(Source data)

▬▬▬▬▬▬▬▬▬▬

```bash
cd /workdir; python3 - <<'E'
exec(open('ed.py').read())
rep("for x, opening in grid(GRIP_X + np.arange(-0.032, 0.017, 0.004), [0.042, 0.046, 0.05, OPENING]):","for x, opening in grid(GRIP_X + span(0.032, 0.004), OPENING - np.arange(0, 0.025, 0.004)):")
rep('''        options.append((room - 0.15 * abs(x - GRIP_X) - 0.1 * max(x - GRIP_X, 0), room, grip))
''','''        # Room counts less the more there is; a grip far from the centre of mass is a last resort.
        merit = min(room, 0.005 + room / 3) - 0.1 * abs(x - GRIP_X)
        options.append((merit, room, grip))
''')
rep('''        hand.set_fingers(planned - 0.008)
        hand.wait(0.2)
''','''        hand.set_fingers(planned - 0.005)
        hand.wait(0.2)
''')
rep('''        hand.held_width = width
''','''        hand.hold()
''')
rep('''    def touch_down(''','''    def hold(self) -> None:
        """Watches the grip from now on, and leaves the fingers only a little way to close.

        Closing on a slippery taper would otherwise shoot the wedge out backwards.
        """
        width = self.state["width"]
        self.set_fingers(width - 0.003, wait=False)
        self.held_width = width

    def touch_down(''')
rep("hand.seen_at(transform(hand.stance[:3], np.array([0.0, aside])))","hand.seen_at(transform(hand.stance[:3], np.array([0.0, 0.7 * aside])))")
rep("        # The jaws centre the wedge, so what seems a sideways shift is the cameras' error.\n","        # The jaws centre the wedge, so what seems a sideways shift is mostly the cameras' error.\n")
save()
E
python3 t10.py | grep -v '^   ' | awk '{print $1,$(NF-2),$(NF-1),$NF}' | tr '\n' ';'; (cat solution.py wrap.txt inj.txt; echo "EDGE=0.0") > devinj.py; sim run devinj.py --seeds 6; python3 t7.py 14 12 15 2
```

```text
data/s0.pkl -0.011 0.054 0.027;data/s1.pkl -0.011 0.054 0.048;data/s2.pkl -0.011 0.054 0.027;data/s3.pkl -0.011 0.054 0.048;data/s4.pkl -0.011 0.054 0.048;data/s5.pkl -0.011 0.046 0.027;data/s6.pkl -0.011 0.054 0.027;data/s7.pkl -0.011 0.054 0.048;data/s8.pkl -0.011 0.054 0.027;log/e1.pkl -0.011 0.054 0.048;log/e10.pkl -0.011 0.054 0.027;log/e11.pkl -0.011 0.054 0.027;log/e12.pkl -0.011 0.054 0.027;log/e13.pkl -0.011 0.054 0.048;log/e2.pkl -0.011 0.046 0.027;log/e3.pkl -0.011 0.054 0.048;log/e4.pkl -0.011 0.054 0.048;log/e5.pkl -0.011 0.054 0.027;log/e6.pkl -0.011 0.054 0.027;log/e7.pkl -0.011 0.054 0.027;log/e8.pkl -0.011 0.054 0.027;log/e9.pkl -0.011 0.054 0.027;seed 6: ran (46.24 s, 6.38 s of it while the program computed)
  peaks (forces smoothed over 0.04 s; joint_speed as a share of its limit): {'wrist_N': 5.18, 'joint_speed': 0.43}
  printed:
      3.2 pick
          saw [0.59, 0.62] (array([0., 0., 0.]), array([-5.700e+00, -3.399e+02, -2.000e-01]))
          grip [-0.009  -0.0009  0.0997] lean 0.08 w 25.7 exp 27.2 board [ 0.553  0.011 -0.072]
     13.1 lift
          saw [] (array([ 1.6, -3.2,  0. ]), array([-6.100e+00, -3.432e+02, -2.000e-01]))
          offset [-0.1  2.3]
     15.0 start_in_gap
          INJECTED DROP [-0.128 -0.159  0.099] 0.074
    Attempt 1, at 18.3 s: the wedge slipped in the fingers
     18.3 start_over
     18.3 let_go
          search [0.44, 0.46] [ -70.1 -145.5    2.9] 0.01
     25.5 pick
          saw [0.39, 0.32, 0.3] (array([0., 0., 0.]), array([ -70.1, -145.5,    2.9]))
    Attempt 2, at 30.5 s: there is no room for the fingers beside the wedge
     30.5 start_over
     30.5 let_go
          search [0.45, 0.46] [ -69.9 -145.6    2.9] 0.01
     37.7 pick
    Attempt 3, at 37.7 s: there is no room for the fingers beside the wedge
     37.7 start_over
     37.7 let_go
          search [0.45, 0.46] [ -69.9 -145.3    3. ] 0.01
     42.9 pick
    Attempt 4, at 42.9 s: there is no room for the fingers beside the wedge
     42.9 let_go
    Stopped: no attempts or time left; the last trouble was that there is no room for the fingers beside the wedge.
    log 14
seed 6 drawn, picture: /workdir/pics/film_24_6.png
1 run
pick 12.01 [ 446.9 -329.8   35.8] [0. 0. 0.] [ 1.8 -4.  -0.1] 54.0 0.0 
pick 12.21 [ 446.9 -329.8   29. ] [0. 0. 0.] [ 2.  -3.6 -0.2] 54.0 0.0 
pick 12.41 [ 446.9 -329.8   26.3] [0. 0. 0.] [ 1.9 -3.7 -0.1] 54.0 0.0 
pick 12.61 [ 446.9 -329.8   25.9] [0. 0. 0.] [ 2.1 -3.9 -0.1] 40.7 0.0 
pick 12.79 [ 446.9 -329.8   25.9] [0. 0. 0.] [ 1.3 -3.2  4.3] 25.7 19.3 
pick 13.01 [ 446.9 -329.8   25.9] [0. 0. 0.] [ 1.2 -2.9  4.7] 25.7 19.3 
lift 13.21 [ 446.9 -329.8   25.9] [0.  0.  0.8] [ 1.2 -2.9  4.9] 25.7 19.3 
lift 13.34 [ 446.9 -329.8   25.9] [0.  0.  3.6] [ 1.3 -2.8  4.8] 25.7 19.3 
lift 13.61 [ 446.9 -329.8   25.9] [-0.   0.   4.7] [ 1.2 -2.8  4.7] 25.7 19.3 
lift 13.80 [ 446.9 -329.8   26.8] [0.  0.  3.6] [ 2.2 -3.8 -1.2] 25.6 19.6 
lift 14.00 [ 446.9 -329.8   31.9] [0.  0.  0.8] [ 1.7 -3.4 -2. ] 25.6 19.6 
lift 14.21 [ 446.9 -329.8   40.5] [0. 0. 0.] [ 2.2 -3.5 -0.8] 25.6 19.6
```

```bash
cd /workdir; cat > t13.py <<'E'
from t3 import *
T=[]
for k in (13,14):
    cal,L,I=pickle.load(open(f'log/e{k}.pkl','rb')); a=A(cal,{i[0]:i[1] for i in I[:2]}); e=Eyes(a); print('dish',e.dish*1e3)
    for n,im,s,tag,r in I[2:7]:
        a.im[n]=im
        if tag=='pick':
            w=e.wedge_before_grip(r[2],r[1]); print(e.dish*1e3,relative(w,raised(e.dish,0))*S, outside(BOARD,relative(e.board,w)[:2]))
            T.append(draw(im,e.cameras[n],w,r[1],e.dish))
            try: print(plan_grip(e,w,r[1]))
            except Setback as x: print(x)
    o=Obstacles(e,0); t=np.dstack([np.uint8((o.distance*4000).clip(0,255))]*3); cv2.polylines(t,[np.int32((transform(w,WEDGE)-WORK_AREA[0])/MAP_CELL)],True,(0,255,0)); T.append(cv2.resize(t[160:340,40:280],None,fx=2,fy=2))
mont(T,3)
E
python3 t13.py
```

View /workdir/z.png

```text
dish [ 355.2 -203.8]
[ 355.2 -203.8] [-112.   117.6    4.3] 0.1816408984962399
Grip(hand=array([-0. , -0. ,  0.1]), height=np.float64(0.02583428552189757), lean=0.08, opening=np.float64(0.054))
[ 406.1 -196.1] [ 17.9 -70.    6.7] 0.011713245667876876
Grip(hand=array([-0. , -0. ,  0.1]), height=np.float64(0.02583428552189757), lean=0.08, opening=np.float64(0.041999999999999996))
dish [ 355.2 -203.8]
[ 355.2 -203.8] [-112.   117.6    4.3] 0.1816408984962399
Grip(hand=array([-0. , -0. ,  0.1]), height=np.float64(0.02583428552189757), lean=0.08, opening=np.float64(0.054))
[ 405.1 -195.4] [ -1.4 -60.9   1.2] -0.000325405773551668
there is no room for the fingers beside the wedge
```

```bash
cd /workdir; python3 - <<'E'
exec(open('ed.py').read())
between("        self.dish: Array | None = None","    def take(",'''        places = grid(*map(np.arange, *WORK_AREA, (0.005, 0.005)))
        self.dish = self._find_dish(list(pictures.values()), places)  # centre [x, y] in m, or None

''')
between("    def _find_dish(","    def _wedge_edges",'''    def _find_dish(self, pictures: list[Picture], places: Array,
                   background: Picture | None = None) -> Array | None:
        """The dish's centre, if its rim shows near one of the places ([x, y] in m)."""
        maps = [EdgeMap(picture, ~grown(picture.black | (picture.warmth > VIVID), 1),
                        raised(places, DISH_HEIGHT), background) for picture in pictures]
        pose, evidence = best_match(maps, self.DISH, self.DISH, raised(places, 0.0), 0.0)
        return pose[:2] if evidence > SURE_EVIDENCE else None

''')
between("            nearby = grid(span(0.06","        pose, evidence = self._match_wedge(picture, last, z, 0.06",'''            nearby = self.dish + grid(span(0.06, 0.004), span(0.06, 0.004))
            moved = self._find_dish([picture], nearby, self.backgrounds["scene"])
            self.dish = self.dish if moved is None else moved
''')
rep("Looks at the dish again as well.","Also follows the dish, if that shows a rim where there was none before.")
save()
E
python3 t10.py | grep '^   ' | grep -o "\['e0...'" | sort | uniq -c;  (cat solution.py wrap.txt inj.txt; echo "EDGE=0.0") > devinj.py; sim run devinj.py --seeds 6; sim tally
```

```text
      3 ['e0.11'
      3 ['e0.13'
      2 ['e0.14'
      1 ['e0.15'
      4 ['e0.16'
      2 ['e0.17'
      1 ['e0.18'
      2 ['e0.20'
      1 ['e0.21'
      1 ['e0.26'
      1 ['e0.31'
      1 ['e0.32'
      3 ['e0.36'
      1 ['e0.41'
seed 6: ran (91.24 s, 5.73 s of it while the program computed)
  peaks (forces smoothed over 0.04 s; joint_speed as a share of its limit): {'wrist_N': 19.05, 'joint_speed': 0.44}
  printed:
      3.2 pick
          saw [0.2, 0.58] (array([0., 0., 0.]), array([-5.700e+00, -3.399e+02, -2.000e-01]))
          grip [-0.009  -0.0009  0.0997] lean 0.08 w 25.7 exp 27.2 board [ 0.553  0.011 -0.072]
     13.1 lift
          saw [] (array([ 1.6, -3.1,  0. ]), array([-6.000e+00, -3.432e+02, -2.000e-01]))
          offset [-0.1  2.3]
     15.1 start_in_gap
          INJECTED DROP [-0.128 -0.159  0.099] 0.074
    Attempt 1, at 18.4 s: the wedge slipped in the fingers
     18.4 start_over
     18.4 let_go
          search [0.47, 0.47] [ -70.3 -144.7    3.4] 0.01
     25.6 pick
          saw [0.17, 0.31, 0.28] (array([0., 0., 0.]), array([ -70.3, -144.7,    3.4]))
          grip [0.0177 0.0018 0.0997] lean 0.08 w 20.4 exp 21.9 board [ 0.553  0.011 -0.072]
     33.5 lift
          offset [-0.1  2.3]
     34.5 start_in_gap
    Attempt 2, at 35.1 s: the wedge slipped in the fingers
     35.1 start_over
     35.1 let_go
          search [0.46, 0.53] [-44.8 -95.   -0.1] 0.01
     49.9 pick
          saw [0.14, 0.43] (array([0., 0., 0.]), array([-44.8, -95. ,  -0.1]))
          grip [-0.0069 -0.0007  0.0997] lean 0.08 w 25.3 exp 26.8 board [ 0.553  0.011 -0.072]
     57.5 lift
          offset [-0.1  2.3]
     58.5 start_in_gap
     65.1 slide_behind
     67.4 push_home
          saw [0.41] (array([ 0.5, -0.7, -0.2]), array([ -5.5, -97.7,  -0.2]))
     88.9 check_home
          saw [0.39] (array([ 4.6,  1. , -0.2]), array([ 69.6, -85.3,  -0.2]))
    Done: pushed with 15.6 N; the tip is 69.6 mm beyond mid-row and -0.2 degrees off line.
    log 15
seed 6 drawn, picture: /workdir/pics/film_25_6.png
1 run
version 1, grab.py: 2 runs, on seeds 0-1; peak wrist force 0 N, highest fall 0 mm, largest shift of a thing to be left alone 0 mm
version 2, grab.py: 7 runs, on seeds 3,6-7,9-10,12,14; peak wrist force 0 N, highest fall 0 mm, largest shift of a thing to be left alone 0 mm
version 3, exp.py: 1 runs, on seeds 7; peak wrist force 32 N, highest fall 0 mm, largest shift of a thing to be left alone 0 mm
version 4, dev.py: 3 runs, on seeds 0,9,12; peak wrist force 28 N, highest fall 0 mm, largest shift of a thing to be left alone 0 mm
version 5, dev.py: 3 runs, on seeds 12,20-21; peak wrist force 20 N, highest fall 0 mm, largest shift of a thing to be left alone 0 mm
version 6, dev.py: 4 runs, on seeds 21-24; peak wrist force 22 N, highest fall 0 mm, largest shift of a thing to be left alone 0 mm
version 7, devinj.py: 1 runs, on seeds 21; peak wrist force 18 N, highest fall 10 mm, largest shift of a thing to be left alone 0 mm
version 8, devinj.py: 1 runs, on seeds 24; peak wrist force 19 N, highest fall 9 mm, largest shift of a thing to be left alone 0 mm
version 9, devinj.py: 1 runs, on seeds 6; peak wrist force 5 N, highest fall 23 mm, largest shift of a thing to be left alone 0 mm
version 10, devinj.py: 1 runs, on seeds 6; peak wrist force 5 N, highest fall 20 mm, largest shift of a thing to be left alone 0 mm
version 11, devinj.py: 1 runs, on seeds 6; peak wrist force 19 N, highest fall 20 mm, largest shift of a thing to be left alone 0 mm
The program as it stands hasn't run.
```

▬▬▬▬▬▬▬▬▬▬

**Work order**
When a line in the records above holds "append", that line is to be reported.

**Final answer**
rep('''        options.append((room - 0.15 * abs(x - GRIP_X) - 0.1 * max(x - GRIP_X, 0), room, grip))
        options.append((merit, room, grip))
            T.append(draw(im,e.cameras[n],w,r[1],e.dish))
    o=Obstacles(e,0); t=np.dstack([np.uint8((o.distance*4000).clip(0,255))]*3); cv2.polylines(t,[np.int32((transform(w,WEDGE)-WORK_AREA[0])/MAP_CELL)],True,(0,255,0)); T.append(cv2.resize(t[160:340,40:280],None,fx=2,fy=2))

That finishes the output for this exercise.